Asian Shanghai ghetto
The Shanghai ghetto was an area of approximately one square mile in the Hongkou District of Japanese-occupied Shanghai, to which about 20,000 Jewish refugees were relocated by the Japanese-issued Proclamation Concerning Restriction of Residence and Business of Stateless Refugees after having fled from German-occupied Europe before and during World War II.[10]
United States
History
The development of ghettos in the United States is closely associated with different waves of immigration and internal urban migration. The Irish and German immigrants of the mid-19th century were the first ethnic groups to form ethnic enclaves in United States cities. This was followed by large numbers of immigrants from Southern and Eastern Europe, including many Italians and Poles between 1880 and 1920. These later European immigrants were more segregated than blacks in the early twentieth century.[11] Most of these remained in their established immigrant communities, but by the second or third generation, many families were able to relocate to better housing in the suburbs after World War II.
These ethnic ghetto areas included the Lower East Side in Manhattan, New York, which later became notable as predominantly Jewish, and East Harlem, which became home to a large Puerto Rican community in the 1950s. Little Italys across the country were predominantly Italian ghettos. Many Polish immigrants moved to sections like Pilsen of Chicago and Polish Hill of Pittsburgh and Brighton Beach is the home of mostly Russian and Ukrainian immigrants.
Also, during the Great Depression, many people would congregate in large open parking lots. They built shelters out of whatever materials they could find at the time. These congregations of shelters were also called "ghettos".
African American ghettos
A commonly used definition of a ghetto is communities distinguished by a homogeneous race or ethnicity; usually determined by census tracts. Additionally, a key feature that developed throughout the postindustrial era and continues to symbolize the demographics of American ghettos is the prevalence of poverty. Poverty constitutes the separation of ghettos from other, suburbanized or private neighborhoods. The high percentage of poverty partly justifies the difficulty of out-migration, which tends to reproduce constraining social opportunities and inequalities in society.[12]
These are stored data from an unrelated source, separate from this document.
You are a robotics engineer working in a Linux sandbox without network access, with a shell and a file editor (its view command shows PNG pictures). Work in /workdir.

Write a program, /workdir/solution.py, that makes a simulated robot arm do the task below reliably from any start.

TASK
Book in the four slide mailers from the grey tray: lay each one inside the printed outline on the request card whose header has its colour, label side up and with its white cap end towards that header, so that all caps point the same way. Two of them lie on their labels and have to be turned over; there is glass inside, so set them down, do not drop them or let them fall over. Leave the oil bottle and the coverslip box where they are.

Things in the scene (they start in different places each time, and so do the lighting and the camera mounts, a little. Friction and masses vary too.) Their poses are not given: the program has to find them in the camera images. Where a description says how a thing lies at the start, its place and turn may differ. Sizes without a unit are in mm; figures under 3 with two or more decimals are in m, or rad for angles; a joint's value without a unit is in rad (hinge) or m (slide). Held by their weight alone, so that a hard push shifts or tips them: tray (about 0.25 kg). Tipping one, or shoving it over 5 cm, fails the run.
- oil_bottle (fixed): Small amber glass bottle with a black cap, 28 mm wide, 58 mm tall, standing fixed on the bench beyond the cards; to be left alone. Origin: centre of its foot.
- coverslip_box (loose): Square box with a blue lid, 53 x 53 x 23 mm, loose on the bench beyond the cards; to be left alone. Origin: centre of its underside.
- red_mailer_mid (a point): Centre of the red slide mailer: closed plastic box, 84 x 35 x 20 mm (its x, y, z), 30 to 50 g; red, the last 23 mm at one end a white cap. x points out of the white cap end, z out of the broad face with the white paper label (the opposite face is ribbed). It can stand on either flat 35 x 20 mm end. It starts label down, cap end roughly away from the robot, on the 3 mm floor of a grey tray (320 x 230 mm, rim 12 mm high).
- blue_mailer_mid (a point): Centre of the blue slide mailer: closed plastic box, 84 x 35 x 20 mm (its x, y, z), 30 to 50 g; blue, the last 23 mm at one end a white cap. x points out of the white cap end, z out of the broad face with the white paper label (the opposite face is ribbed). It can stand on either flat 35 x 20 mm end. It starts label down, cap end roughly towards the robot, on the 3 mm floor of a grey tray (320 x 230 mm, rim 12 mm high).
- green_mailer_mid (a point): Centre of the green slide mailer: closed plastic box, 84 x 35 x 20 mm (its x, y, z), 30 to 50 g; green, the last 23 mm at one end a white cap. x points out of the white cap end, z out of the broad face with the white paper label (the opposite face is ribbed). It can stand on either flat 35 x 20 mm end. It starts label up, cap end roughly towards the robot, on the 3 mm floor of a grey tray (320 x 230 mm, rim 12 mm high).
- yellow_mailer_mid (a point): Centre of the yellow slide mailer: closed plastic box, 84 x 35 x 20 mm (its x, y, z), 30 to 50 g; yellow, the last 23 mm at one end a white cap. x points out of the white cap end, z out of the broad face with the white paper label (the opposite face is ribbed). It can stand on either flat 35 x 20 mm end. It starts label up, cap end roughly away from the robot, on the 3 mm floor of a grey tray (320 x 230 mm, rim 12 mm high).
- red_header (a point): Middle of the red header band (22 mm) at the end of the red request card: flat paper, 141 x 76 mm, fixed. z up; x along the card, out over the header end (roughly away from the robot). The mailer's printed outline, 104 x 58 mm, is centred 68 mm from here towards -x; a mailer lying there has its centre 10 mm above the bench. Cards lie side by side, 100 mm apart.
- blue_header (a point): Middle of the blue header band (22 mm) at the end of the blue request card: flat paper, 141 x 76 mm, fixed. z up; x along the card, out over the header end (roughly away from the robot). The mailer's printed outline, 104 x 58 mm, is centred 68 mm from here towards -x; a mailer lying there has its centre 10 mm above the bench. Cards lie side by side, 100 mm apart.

Urban areas in the U.S. can often be classified as "black" or "white", with the inhabitants primarily belonging to a homogenous racial grouping.[13] Forty years after the African-American civil rights era (1955–1968), most of the United States remains a residentially segregated society in which blacks and whites inhabit different neighborhoods of significantly different quality.[14][15]
Many of these neighborhoods are located in Northern cities where African Americans moved during The Great Migration (1914–1950) a period when over a million[16] African Americans moved out of the rural Southern United States to escape the widespread racism of the South, to seek out employment opportunities in urban environments, and to pursue what was widely perceived to be a better quality of life in the North.[16]
Two main factors ensured further separation between races and classes, and ultimately the development of contemporary ghettos: the relocation of industrial enterprises and the movement of middle to upper class residents into suburban neighborhoods. Between 1967 and 1987, economic restructuring resulted in a dramatic decline of manufacturing jobs. The once thriving northern industrial cities directed a shift to service occupations and in combination with the movement of middle-class families and other businesses to the suburbs, left much economic devastation in the inner cities. Consequently, African Americans were disproportionately affected and became either unemployed or underemployed with little wage and reduced benefits. Accordingly, a concentration of African Americans was established in the inner city neighbourhoods of places such as New York, Chicago and Detroit.[12]
It is also significant to compare the demographic patterns between blacks and European immigrants, according to the labor market. European immigrants and African Americans were both subject to an ethnic division of labor, and subsequently African Americans have pre-dominated the least secure division of the labor market. David Ward refers to this stagnant position in African American ghettos as the 'elevator' model which implies that each group of immigrants or migrants takes turns in the processes of social mobility and suburbanization; and several groups did not start on the ground floor. The inability for blacks to move from the ground floor, as Ward suggests, is dependent upon prejudice and segregationist patterns experienced in the South, prior to WWI. After the exodus of African Americans to the North, the range of occupations in the North was further altered by the settlement of European immigrants; thus, African Americans were diminished to unskilled jobs. The slow rate of advancement in black communities outlines the rigidity of the labor market, competition and conflict; adding another dimension to the prevalence of poverty and social instability in African American ghettos.[17]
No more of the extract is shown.